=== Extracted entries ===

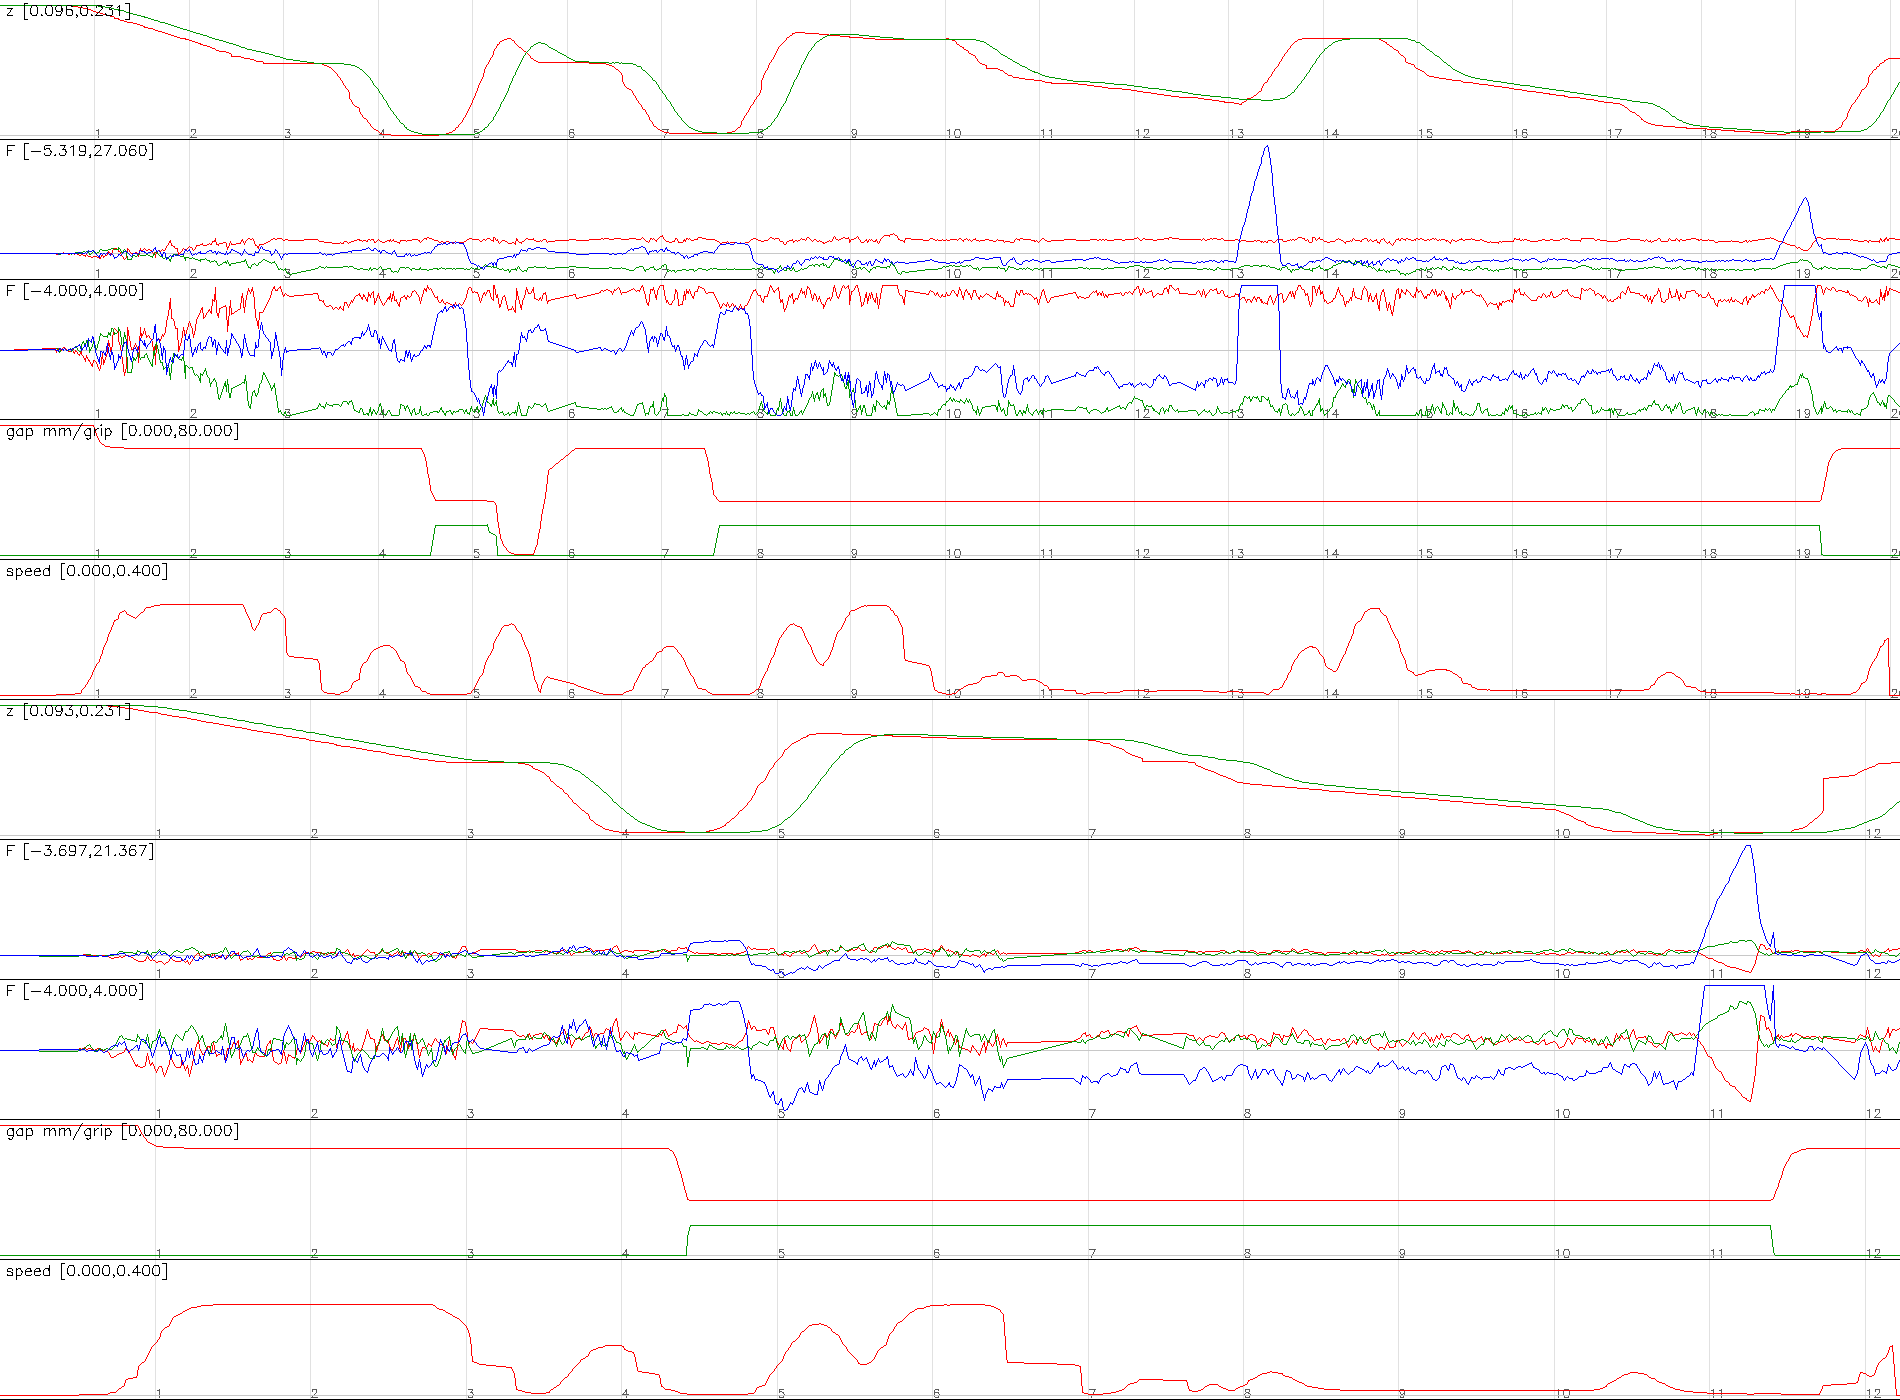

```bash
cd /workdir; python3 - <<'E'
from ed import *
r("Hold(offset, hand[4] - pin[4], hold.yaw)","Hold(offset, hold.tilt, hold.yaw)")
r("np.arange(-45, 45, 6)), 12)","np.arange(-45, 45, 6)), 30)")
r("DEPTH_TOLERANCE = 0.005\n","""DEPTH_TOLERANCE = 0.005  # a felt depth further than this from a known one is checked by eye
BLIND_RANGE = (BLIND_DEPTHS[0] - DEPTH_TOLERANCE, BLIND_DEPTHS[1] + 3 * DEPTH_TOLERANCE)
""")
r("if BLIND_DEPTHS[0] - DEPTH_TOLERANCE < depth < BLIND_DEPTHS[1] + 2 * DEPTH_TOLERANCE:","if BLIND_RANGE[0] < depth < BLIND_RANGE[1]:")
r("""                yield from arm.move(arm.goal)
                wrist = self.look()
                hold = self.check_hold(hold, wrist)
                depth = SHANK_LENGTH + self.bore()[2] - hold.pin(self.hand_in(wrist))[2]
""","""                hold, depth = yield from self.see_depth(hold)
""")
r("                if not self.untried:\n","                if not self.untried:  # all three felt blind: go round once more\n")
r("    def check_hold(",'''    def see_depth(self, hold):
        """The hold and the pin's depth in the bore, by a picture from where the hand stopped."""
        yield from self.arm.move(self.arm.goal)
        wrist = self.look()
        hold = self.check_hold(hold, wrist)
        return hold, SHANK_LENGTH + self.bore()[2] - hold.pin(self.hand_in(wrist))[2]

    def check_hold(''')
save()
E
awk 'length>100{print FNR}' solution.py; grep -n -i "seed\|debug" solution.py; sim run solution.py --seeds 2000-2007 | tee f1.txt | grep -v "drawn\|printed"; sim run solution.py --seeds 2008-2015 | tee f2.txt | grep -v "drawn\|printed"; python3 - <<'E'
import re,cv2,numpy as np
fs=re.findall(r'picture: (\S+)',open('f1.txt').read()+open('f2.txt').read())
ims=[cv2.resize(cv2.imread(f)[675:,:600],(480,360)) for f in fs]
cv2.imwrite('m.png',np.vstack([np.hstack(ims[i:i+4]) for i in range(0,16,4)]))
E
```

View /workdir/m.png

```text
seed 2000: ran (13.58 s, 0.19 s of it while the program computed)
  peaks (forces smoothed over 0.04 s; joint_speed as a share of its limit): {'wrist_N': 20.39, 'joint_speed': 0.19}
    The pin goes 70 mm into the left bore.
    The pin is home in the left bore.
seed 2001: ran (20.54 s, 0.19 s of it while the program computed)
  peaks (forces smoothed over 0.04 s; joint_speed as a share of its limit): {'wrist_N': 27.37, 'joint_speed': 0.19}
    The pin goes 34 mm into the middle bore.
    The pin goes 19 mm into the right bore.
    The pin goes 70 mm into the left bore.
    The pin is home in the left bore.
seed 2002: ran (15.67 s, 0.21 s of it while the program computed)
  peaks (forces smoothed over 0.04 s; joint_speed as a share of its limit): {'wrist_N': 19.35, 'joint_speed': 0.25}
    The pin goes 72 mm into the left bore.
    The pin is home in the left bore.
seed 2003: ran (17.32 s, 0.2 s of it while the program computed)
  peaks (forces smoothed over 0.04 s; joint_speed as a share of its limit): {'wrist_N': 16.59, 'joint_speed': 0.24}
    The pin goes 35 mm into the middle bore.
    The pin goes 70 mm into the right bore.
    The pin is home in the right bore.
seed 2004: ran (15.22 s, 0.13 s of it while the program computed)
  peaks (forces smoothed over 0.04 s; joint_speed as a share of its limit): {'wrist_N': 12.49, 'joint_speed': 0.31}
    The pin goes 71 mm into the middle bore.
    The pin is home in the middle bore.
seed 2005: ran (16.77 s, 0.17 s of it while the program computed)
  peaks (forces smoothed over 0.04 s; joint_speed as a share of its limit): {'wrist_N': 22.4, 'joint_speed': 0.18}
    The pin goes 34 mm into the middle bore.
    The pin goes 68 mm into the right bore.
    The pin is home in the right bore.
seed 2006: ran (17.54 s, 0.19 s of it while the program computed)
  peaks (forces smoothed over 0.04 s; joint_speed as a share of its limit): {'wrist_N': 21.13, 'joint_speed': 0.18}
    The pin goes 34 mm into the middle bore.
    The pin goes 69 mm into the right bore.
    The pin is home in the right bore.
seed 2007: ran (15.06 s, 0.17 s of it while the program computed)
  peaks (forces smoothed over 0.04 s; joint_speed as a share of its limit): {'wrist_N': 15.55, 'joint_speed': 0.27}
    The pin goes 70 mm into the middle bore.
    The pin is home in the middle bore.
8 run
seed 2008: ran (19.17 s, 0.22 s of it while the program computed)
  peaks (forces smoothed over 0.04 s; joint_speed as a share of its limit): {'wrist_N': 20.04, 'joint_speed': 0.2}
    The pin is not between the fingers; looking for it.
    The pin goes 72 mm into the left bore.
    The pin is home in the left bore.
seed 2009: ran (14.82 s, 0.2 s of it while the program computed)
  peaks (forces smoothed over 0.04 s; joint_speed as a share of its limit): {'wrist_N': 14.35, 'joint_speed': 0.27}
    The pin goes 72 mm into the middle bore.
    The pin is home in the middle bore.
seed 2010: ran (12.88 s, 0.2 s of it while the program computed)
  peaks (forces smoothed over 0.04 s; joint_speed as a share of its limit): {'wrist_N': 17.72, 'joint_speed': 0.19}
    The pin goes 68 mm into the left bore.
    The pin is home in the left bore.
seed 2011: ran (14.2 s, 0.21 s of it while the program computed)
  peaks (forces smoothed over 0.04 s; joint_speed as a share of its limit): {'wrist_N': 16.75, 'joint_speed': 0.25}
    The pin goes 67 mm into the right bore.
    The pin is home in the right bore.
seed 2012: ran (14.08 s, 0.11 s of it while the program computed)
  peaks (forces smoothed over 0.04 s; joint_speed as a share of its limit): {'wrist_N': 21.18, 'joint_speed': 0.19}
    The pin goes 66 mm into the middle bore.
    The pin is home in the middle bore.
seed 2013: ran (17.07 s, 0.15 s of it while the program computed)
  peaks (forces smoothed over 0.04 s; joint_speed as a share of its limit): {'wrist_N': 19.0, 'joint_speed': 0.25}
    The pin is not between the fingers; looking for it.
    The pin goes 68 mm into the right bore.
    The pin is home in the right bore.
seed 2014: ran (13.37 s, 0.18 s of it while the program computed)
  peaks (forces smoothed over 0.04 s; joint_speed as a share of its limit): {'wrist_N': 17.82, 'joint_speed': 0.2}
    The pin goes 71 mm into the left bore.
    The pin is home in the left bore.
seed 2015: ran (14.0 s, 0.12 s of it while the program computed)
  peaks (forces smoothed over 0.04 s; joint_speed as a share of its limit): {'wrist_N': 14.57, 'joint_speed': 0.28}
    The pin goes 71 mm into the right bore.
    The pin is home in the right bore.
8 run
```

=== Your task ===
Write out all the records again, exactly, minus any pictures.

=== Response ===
```bash
cd /workdir; python3 - <<'E'
from ed import *
r("Hold(offset, hand[4] - pin[4], hold.yaw)","Hold(offset, hold.tilt, hold.yaw)")
r("np.arange(-45, 45, 6)), 12)","np.arange(-45, 45, 6)), 30)")
r("DEPTH_TOLERANCE = 0.005\n","""DEPTH_TOLERANCE = 0.005  # a felt depth further than this from a known one is checked by eye
BLIND_RANGE = (BLIND_DEPTHS[0] - DEPTH_TOLERANCE, BLIND_DEPTHS[1] + 3 * DEPTH_TOLERANCE)
""")
r("if BLIND_DEPTHS[0] - DEPTH_TOLERANCE < depth < BLIND_DEPTHS[1] + 2 * DEPTH_TOLERANCE:","if BLIND_RANGE[0] < depth < BLIND_RANGE[1]:")
r("""                yield from arm.move(arm.goal)
                wrist = self.look()
                hold = self.check_hold(hold, wrist)
                depth = SHANK_LENGTH + self.bore()[2] - hold.pin(self.hand_in(wrist))[2]
""","""                hold, depth = yield from self.see_depth(hold)
""")
r("                if not self.untried:\n","                if not self.untried:  # all three felt blind: go round once more\n")
r("    def check_hold(",'''    def see_depth(self, hold):
        """The hold and the pin's depth in the bore, by a picture from where the hand stopped."""
        yield from self.arm.move(self.arm.goal)
        wrist = self.look()
        hold = self.check_hold(hold, wrist)
        return hold, SHANK_LENGTH + self.bore()[2] - hold.pin(self.hand_in(wrist))[2]

    def check_hold(''')
save()
E
awk 'length>100{print FNR}' solution.py; grep -n -i "seed\|debug" solution.py; sim run solution.py --seeds 2000-2007 | tee f1.txt | grep -v "drawn\|printed"; sim run solution.py --seeds 2008-2015 | tee f2.txt | grep -v "drawn\|printed"; python3 - <<'E'
import re,cv2,numpy as np
fs=re.findall(r'picture: (\S+)',open('f1.txt').read()+open('f2.txt').read())
ims=[cv2.resize(cv2.imread(f)[675:,:600],(480,360)) for f in fs]
cv2.imwrite('m.png',np.vstack([np.hstack(ims[i:i+4]) for i in range(0,16,4)]))
E
```

View /workdir/m.png

```text
seed 2000: ran (13.58 s, 0.19 s of it while the program computed)
  peaks (forces smoothed over 0.04 s; joint_speed as a share of its limit): {'wrist_N': 20.39, 'joint_speed': 0.19}
    The pin goes 70 mm into the left bore.
    The pin is home in the left bore.
seed 2001: ran (20.54 s, 0.19 s of it while the program computed)
  peaks (forces smoothed over 0.04 s; joint_speed as a share of its limit): {'wrist_N': 27.37, 'joint_speed': 0.19}
    The pin goes 34 mm into the middle bore.
    The pin goes 19 mm into the right bore.
    The pin goes 70 mm into the left bore.
    The pin is home in the left bore.
seed 2002: ran (15.67 s, 0.21 s of it while the program computed)
  peaks (forces smoothed over 0.04 s; joint_speed as a share of its limit): {'wrist_N': 19.35, 'joint_speed': 0.25}
    The pin goes 72 mm into the left bore.
    The pin is home in the left bore.
seed 2003: ran (17.32 s, 0.2 s of it while the program computed)
  peaks (forces smoothed over 0.04 s; joint_speed as a share of its limit): {'wrist_N': 16.59, 'joint_speed': 0.24}
    The pin goes 35 mm into the middle bore.
    The pin goes 70 mm into the right bore.
    The pin is home in the right bore.
seed 2004: ran (15.22 s, 0.13 s of it while the program computed)
  peaks (forces smoothed over 0.04 s; joint_speed as a share of its limit): {'wrist_N': 12.49, 'joint_speed': 0.31}
    The pin goes 71 mm into the middle bore.
    The pin is home in the middle bore.
seed 2005: ran (16.77 s, 0.17 s of it while the program computed)
  peaks (forces smoothed over 0.04 s; joint_speed as a share of its limit): {'wrist_N': 22.4, 'joint_speed': 0.18}
    The pin goes 34 mm into the middle bore.
    The pin goes 68 mm into the right bore.
    The pin is home in the right bore.
seed 2006: ran (17.54 s, 0.19 s of it while the program computed)
  peaks (forces smoothed over 0.04 s; joint_speed as a share of its limit): {'wrist_N': 21.13, 'joint_speed': 0.18}
    The pin goes 34 mm into the middle bore.
    The pin goes 69 mm into the right bore.
    The pin is home in the right bore.
seed 2007: ran (15.06 s, 0.17 s of it while the program computed)
  peaks (forces smoothed over 0.04 s; joint_speed as a share of its limit): {'wrist_N': 15.55, 'joint_speed': 0.27}
    The pin goes 70 mm into the middle bore.
    The pin is home in the middle bore.
8 run
seed 2008: ran (19.17 s, 0.22 s of it while the program computed)
  peaks (forces smoothed over 0.04 s; joint_speed as a share of its limit): {'wrist_N': 20.04, 'joint_speed': 0.2}
    The pin is not between the fingers; looking for it.
    The pin goes 72 mm into the left bore.
    The pin is home in the left bore.
seed 2009: ran (14.82 s, 0.2 s of it while the program computed)
  peaks (forces smoothed over 0.04 s; joint_speed as a share of its limit): {'wrist_N': 14.35, 'joint_speed': 0.27}
    The pin goes 72 mm into the middle bore.
    The pin is home in the middle bore.
seed 2010: ran (12.88 s, 0.2 s of it while the program computed)
  peaks (forces smoothed over 0.04 s; joint_speed as a share of its limit): {'wrist_N': 17.72, 'joint_speed': 0.19}
    The pin goes 68 mm into the left bore.
    The pin is home in the left bore.
seed 2011: ran (14.2 s, 0.21 s of it while the program computed)
  peaks (forces smoothed over 0.04 s; joint_speed as a share of its limit): {'wrist_N': 16.75, 'joint_speed': 0.25}
    The pin goes 67 mm into the right bore.
    The pin is home in the right bore.
seed 2012: ran (14.08 s, 0.11 s of it while the program computed)
  peaks (forces smoothed over 0.04 s; joint_speed as a share of its limit): {'wrist_N': 21.18, 'joint_speed': 0.19}
    The pin goes 66 mm into the middle bore.
    The pin is home in the middle bore.
seed 2013: ran (17.07 s, 0.15 s of it while the program computed)
  peaks (forces smoothed over 0.04 s; joint_speed as a share of its limit): {'wrist_N': 19.0, 'joint_speed': 0.25}
    The pin is not between the fingers; looking for it.
    The pin goes 68 mm into the right bore.
    The pin is home in the right bore.
seed 2014: ran (13.37 s, 0.18 s of it while the program computed)
  peaks (forces smoothed over 0.04 s; joint_speed as a share of its limit): {'wrist_N': 17.82, 'joint_speed': 0.2}
    The pin goes 71 mm into the left bore.
    The pin is home in the left bore.
seed 2015: ran (14.0 s, 0.12 s of it while the program computed)
  peaks (forces smoothed over 0.04 s; joint_speed as a share of its limit): {'wrist_N': 14.57, 'joint_speed': 0.28}
    The pin goes 71 mm into the right bore.
    The pin is home in the right bore.
8 run
```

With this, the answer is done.